Flash forward a while, after embracing a bit of Lokiness, I managed to get most of my things back, achieved a divorce, and relocated to Tucson. It didn’t take long for my life to improve. I reconnected with my lost love, jump started my RPG games, and began the slow and dangerous journey toward seeing my boys again.
As my life changed, I knew I needed to change WildernessPunk too. There is a big difference between riding my bike 10 miles to a hidden encampment and sleeping next to the most wonderful woman I have ever met.

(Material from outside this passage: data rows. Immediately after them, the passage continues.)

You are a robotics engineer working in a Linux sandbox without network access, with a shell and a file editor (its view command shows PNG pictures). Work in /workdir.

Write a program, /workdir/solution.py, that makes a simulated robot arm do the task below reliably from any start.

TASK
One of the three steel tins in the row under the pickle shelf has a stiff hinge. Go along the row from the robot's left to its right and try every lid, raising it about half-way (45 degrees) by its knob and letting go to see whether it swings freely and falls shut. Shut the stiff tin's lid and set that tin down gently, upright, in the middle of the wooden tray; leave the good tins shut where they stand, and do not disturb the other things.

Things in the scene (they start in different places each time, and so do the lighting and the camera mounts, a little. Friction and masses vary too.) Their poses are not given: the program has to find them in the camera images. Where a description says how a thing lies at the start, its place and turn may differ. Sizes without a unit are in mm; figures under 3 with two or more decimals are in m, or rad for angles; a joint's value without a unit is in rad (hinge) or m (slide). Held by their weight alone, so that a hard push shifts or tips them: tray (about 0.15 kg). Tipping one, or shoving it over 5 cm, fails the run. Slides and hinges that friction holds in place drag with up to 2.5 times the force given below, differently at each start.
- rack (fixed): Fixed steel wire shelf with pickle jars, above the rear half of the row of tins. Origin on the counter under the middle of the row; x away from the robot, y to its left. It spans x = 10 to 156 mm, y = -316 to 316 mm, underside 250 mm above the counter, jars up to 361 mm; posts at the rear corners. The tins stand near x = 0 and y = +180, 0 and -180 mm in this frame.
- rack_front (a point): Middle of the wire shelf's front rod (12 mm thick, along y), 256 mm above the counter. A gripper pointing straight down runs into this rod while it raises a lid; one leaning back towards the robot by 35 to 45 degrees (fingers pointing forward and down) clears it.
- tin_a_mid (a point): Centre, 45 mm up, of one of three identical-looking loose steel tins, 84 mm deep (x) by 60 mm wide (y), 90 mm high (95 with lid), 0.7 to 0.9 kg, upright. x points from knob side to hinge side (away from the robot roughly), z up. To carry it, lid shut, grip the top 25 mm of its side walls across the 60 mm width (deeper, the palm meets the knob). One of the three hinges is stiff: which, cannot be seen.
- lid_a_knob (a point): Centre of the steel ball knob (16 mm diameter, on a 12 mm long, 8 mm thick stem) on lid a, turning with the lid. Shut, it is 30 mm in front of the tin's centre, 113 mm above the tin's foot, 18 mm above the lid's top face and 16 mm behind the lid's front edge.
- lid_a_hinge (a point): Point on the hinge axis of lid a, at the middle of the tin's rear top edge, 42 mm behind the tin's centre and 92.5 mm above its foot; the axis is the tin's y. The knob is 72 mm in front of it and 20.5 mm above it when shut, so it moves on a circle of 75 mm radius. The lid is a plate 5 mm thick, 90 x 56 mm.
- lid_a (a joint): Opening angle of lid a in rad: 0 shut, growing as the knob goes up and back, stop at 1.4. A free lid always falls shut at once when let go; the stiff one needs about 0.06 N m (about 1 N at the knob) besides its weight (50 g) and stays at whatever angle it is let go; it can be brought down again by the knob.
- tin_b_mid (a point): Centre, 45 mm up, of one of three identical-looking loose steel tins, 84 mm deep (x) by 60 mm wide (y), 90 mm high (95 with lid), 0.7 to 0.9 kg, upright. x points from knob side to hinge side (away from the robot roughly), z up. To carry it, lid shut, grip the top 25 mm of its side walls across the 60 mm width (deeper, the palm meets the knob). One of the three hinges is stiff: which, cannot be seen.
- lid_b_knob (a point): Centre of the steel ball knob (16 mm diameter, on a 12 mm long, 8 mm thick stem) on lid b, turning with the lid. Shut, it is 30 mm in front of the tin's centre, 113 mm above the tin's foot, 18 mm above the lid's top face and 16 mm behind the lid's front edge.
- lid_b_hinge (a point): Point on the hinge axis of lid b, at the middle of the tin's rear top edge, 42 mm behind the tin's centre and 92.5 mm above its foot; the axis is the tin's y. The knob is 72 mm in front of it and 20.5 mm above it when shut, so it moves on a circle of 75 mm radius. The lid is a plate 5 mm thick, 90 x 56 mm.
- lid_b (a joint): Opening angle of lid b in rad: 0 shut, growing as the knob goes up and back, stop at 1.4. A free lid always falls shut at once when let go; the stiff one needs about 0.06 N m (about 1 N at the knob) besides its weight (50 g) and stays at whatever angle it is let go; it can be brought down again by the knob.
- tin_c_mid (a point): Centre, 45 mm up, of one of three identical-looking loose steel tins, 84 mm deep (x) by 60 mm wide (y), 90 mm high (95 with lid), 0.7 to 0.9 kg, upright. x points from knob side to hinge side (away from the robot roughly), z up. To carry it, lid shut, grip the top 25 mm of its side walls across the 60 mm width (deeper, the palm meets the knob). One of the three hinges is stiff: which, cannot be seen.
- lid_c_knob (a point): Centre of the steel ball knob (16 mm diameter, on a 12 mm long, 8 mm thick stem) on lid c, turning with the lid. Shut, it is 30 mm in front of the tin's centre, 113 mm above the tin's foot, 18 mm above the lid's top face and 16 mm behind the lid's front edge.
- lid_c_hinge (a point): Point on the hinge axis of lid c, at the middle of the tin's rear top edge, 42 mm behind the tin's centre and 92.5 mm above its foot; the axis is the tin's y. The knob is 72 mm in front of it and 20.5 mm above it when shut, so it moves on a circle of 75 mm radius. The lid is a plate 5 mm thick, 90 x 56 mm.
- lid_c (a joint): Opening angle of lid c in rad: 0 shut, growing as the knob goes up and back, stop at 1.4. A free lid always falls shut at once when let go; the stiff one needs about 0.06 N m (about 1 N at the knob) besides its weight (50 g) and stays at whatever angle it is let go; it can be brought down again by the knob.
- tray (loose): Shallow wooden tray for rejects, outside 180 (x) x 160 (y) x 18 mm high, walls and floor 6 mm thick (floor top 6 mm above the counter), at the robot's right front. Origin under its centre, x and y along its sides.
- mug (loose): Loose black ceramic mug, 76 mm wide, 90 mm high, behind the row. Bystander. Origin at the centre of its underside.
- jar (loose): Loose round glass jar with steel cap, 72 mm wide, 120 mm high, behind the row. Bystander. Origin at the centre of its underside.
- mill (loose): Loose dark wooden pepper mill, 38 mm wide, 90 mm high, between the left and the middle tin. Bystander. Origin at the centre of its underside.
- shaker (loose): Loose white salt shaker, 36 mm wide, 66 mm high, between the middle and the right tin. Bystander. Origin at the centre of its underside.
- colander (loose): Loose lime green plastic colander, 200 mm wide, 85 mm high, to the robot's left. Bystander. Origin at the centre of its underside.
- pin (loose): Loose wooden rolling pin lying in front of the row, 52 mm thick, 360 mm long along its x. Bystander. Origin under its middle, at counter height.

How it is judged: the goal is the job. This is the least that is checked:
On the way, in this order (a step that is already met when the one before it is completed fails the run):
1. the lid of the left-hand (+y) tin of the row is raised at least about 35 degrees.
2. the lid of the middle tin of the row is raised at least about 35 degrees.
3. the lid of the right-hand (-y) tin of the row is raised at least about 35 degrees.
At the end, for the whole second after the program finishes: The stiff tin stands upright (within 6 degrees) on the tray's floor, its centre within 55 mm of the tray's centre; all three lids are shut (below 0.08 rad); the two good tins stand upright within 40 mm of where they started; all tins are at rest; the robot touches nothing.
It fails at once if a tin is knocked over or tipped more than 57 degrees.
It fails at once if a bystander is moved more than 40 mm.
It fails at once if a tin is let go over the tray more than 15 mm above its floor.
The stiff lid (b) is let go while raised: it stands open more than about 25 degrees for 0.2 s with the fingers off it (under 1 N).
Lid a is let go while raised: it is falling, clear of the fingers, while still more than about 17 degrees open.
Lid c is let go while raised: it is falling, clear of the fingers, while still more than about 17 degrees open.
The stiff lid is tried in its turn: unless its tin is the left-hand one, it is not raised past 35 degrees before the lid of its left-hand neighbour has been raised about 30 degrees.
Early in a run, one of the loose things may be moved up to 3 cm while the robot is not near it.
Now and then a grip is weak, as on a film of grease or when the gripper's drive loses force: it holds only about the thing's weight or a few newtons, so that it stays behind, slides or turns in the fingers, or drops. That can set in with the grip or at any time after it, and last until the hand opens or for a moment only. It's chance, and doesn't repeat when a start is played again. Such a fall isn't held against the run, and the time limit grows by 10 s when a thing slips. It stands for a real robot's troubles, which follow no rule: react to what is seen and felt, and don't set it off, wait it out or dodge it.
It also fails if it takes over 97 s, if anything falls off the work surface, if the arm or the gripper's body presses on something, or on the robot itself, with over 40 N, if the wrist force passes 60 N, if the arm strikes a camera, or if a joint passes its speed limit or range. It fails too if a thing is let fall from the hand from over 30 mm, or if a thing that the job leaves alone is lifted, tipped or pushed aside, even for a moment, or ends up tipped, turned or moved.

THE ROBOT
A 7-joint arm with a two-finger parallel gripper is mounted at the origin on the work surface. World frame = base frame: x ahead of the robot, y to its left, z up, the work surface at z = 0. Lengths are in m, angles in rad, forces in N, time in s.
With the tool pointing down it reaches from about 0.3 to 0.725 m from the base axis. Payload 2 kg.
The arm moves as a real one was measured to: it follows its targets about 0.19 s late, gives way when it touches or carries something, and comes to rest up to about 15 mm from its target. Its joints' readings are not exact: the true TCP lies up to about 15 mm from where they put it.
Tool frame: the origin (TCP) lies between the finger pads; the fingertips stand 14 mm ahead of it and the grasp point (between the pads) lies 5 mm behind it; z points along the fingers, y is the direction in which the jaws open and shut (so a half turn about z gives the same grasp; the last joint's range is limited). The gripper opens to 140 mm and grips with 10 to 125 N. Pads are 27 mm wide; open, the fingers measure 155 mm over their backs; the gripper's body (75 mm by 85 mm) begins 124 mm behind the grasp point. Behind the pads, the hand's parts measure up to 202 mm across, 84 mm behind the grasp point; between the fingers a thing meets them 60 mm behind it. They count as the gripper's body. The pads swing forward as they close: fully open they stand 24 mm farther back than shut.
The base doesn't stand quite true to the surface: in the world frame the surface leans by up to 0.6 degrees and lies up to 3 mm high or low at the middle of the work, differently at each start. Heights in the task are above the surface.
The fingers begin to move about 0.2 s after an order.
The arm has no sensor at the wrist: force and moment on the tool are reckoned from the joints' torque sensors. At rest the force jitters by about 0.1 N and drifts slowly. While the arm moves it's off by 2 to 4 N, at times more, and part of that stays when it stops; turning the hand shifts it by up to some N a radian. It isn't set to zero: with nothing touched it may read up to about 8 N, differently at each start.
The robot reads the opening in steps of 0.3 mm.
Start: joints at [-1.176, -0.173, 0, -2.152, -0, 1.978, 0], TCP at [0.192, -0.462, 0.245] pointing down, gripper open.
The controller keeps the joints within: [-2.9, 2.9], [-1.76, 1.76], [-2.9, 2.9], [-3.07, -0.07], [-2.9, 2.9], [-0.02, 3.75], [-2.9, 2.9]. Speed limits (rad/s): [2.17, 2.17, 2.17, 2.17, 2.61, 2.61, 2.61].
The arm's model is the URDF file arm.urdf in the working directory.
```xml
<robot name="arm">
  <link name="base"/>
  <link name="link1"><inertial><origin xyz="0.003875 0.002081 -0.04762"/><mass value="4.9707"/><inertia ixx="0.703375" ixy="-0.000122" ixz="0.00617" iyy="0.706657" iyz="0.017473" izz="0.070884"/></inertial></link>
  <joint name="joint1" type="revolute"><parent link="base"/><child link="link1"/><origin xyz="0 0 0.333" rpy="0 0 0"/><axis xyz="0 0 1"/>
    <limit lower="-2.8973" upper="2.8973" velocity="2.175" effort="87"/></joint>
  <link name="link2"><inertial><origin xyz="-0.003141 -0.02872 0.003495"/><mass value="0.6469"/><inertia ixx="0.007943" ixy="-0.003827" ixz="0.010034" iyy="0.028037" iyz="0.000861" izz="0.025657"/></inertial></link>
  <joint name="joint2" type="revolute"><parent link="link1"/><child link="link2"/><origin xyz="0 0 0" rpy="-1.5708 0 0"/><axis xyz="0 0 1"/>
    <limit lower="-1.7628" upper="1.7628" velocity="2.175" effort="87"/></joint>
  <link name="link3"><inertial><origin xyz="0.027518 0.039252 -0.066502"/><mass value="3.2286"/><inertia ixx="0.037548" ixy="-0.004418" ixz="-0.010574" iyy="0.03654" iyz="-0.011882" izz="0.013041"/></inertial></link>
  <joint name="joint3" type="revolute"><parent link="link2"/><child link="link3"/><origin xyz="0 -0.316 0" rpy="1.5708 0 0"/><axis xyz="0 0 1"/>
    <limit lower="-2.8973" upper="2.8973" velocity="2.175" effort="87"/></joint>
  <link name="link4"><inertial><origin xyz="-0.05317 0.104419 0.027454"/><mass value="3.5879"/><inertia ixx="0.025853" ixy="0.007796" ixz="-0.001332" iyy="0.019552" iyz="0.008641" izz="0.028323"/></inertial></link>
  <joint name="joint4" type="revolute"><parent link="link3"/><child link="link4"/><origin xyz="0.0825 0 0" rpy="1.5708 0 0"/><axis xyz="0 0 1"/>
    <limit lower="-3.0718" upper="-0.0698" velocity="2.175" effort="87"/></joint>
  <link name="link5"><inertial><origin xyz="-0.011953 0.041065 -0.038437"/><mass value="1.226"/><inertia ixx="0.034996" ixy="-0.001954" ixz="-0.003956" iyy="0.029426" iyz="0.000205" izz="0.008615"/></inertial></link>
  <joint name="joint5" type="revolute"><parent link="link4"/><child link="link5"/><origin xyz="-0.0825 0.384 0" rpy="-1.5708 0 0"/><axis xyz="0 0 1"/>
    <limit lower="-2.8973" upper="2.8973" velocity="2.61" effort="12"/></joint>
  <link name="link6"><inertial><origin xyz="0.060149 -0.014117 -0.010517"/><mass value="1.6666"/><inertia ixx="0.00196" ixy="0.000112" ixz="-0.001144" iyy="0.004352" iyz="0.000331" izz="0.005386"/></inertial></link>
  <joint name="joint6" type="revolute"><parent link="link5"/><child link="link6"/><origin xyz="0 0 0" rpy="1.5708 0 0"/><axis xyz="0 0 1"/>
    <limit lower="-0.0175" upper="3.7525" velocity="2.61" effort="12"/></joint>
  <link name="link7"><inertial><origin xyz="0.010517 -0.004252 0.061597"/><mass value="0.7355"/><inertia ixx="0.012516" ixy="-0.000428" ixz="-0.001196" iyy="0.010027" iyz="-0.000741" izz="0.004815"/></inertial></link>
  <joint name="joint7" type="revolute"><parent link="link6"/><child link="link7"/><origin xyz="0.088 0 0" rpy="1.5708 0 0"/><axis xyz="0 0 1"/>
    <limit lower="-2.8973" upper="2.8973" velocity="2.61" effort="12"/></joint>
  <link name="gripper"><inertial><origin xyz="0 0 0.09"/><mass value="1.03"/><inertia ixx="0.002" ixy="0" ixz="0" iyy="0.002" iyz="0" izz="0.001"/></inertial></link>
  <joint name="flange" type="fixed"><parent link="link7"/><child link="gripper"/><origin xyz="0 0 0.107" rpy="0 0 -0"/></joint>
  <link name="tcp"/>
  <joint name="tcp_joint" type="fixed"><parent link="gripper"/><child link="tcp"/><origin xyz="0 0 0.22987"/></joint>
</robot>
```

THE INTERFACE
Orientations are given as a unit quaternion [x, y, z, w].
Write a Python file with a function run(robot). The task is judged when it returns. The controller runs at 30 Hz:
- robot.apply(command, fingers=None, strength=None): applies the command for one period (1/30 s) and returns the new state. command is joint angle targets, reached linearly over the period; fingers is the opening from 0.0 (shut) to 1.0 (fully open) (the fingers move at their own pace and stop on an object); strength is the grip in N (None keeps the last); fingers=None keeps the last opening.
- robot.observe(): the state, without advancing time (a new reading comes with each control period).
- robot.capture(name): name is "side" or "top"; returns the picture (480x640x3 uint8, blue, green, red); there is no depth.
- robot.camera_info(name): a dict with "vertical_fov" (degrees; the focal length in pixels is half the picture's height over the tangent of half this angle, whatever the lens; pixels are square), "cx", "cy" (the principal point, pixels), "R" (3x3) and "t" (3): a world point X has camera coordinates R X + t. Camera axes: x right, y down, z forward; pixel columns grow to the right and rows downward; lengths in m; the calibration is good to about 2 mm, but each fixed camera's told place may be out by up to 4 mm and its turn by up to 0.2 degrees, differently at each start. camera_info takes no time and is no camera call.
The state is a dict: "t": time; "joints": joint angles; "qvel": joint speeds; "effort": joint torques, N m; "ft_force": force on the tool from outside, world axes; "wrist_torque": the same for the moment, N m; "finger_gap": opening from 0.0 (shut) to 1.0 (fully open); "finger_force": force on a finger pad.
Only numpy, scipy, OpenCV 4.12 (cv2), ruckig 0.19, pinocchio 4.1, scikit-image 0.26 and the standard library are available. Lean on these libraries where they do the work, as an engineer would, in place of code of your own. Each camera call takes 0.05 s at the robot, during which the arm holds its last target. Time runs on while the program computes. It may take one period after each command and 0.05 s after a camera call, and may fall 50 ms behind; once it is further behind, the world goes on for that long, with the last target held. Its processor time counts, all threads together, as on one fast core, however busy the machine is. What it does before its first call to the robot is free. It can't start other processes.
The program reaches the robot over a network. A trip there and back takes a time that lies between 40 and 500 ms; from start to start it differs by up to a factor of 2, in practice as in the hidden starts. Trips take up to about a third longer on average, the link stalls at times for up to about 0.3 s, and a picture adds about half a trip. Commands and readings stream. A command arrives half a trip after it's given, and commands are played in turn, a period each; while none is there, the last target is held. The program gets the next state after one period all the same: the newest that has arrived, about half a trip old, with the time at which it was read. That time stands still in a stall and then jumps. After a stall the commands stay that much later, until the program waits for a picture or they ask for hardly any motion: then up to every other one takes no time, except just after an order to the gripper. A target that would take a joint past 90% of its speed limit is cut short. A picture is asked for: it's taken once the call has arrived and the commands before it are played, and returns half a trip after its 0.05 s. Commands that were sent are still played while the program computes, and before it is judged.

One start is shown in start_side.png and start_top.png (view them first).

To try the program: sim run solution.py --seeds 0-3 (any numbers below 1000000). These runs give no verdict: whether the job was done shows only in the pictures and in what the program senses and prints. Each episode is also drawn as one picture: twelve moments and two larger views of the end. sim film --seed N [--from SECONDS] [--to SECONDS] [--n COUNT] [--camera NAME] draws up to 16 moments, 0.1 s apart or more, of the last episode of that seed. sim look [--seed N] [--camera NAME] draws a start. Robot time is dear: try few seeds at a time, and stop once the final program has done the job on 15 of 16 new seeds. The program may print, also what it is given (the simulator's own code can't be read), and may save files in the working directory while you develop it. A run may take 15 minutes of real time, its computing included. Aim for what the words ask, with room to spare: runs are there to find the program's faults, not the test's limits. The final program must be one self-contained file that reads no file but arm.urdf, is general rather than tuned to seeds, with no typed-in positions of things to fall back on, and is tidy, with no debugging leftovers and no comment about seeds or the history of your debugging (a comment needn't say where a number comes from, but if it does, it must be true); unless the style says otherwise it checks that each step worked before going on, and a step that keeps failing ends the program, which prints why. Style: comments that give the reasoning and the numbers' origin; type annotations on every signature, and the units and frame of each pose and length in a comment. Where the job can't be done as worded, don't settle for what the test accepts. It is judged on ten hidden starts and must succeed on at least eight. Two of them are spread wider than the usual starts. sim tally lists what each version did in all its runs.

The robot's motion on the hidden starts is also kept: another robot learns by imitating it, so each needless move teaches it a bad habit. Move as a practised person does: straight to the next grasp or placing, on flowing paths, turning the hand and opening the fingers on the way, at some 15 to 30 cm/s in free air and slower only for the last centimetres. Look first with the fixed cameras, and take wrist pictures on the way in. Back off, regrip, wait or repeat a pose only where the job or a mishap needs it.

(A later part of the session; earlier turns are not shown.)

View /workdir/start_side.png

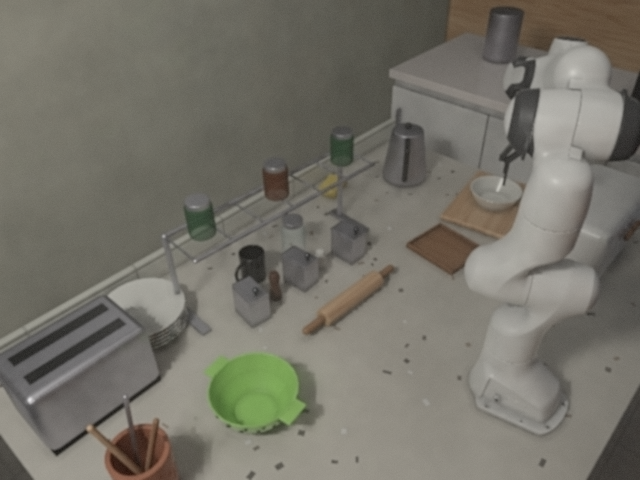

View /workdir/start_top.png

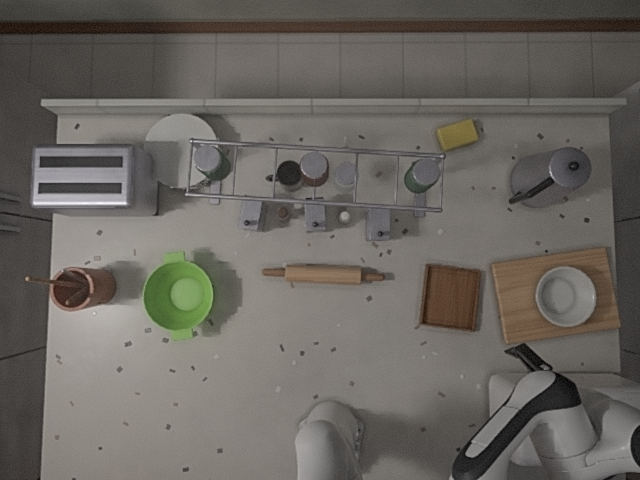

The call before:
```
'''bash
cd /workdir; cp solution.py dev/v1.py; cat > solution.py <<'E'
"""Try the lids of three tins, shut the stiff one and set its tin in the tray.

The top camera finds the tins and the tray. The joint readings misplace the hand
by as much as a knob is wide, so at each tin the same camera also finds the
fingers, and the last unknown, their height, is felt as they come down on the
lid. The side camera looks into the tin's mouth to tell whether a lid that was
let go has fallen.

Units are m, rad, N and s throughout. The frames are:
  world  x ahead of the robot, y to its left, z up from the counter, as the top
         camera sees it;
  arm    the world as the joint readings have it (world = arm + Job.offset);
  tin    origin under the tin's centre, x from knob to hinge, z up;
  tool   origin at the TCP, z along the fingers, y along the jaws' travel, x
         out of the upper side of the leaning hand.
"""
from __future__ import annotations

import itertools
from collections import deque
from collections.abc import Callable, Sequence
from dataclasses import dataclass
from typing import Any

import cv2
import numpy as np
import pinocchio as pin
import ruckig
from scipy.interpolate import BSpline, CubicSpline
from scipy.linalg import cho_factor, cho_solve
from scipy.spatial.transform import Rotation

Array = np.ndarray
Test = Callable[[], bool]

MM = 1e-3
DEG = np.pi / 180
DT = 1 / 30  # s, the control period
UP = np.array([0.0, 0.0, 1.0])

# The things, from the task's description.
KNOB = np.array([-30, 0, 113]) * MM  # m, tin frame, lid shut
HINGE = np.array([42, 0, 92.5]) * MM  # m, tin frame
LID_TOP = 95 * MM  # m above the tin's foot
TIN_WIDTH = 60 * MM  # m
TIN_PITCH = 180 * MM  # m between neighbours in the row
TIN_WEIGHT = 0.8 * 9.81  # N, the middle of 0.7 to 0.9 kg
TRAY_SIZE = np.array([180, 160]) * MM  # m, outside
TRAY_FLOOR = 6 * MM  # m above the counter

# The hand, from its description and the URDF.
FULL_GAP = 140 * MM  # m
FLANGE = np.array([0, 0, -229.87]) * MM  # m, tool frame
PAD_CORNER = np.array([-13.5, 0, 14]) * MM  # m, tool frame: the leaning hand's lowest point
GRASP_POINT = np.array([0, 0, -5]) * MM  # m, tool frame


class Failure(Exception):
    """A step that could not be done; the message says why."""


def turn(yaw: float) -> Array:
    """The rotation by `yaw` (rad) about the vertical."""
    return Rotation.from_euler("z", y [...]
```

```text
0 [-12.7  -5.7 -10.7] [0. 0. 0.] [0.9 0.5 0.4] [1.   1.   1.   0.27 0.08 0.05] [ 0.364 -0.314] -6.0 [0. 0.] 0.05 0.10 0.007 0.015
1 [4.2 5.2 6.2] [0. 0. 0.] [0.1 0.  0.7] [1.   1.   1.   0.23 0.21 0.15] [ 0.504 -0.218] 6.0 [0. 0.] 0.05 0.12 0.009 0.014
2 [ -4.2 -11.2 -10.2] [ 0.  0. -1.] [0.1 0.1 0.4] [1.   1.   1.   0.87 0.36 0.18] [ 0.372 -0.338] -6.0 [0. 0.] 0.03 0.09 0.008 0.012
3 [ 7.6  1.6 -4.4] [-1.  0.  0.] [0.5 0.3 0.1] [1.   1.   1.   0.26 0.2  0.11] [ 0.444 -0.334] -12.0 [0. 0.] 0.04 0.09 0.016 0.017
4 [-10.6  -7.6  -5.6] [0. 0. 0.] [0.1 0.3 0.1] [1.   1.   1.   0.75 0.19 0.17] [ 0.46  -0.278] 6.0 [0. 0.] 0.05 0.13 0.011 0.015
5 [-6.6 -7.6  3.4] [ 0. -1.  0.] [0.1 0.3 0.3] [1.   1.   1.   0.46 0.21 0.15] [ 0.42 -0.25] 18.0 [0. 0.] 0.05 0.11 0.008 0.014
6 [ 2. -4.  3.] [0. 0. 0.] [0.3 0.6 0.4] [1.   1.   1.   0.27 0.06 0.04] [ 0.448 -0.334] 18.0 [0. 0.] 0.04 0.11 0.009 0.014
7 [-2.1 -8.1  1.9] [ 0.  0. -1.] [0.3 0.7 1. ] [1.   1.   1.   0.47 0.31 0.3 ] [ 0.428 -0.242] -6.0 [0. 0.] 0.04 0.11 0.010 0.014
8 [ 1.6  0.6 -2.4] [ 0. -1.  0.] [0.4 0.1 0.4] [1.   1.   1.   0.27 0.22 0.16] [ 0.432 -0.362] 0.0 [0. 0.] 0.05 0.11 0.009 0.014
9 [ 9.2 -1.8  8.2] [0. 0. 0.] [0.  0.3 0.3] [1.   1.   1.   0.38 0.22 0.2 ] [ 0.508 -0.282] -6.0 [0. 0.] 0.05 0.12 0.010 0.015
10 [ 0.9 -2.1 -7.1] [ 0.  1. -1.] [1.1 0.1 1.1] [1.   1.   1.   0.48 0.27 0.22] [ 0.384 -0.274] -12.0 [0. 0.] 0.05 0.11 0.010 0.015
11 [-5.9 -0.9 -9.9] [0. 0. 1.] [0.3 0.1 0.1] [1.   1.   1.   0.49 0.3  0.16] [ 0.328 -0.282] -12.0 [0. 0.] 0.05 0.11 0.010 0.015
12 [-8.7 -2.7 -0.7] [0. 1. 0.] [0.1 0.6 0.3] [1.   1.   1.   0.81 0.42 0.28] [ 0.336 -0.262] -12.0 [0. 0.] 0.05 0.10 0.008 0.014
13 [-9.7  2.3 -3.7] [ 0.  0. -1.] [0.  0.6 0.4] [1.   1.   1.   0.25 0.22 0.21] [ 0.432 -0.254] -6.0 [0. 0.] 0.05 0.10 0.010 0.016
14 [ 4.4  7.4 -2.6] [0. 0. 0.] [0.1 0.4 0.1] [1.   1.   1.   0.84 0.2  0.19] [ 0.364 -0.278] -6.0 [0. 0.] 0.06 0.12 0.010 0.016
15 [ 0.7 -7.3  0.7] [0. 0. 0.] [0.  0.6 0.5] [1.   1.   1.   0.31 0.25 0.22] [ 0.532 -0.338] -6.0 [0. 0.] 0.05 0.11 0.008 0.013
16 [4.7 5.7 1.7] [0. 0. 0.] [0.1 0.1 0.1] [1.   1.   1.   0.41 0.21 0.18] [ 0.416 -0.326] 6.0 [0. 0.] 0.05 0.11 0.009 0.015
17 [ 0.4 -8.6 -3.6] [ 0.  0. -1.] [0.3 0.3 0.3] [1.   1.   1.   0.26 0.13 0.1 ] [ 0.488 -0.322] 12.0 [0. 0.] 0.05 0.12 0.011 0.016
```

So WildernessPunk became less of a journal focusing on my attempt to live between the worlds of technology and wilderness. It changed its focus to how one could remain true to these ideals and goals while living in an urban setting. My hope was not to shame or depress people, but instead to help give them the tools to create a lifestyle which would help lower their Negative Environmental Impact.
I also sought to dig into the real facts which involved mankind’s interaction with its environment. I wished to help dispel falsehoods and shine the light on things which may have escaped our notice.
Then two things happened.
After years of enduring caustic venom, having police called on me when I had committed no crime, and driving 1000 miles a weekend, I managed to get full custody of my boys.
Covid hit the world.
While other writers were finishing novels and starting new projects, my writing slowed down as I took up home schooling and caring for my kids 24/7 during lockdown.
Perhaps another change came over me as well. I was profoundly in love and living the best years of my life. Patton Oswald said something similar too, “It is hard to be grumpy when the butterflies of happiness are dancing through your heart.”
While I was living my own ups and downs during this time, and it was mostly ups, my country and much of the world was getting kicked square in the nuts.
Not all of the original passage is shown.